Israël et plus loin (29.10.1973)

C’était un vendredi saint, vers la fin de l’après-midi, à Jérusalem. Dévalant les rues en pente de la vieille ville, les juifs avec leurs papillotes, au moment de l’apparition de la première étoile, les Arabes à l’appel du muezzin, les chrétiens orthodoxes, se dirigeaient vers les lieux de leur culte. Ils se dépêchaient côte à côte sans bousculade et sans inimitié.

C’est un des spectacles les plus émouvants que j’ai pu voir dans ma vie, le spectacle de la coexistence spirituelle dans la liberté. Je crois que cela est une raison supplémentaire pour justifier la nécessité de l’existence de l’État israélien.

Il y avait donc là un libéralisme qui n’étaient pas seulement politique ou ethnique mais spirituel.
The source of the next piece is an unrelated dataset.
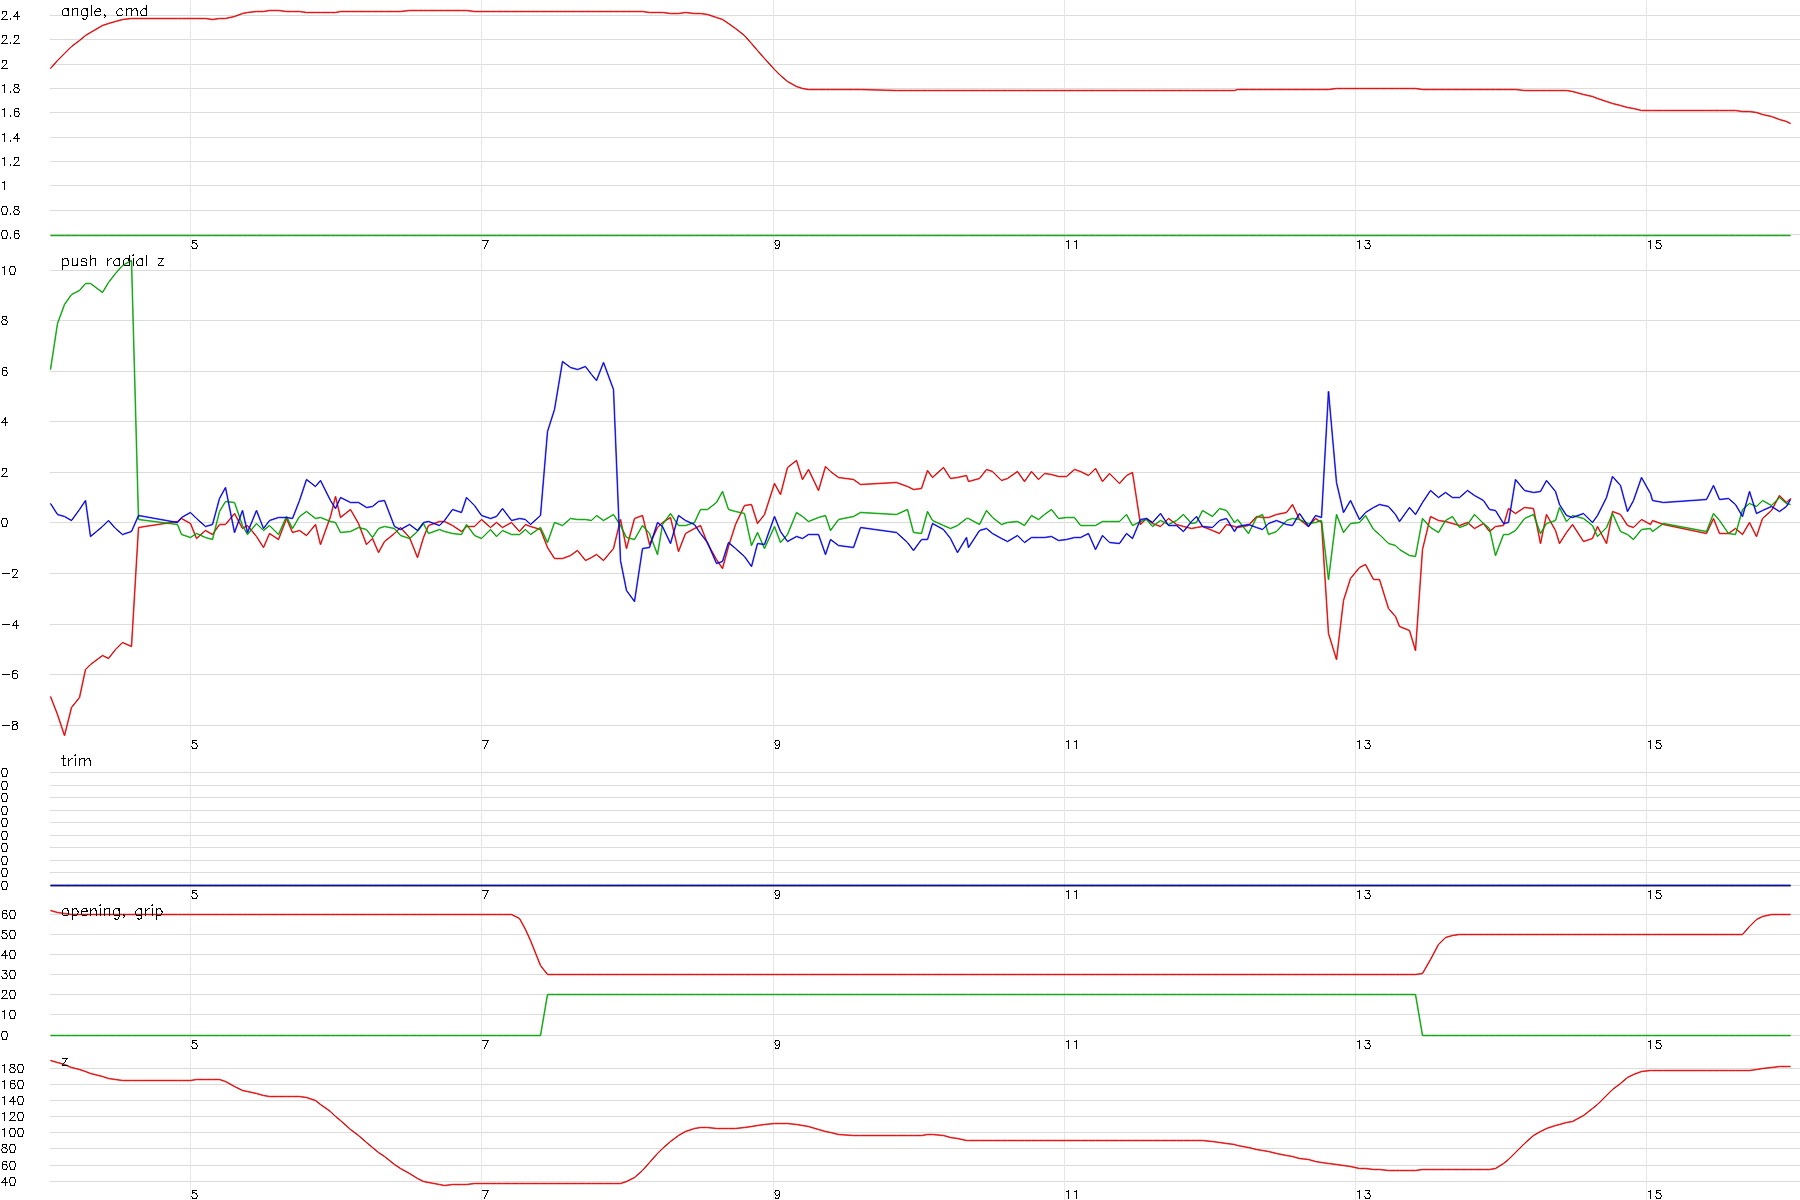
Il y avait là, devant mois, les enfants de la Bible, des frères qui n’étaient pas ennemis et qui ne se séparaient qu’au moment des services religieux. Les jours suivants, je les ai vus vivre ensemble, sans haine.

Il est évident que les Israéliens ne peuvent et ne veulent pas détruire les Arabes. Je crois qu’Israël constitue le modèle d’un pays libre, avec un gouvernement, une opposition, des partis politiques, des croyants et des non-croyants. C’est bien ce qu’on appelle un État vraiment démocratique. L’acharnement des États arabes à vouloir détruire Israël est une chose qui m’est absolument incompréhensible.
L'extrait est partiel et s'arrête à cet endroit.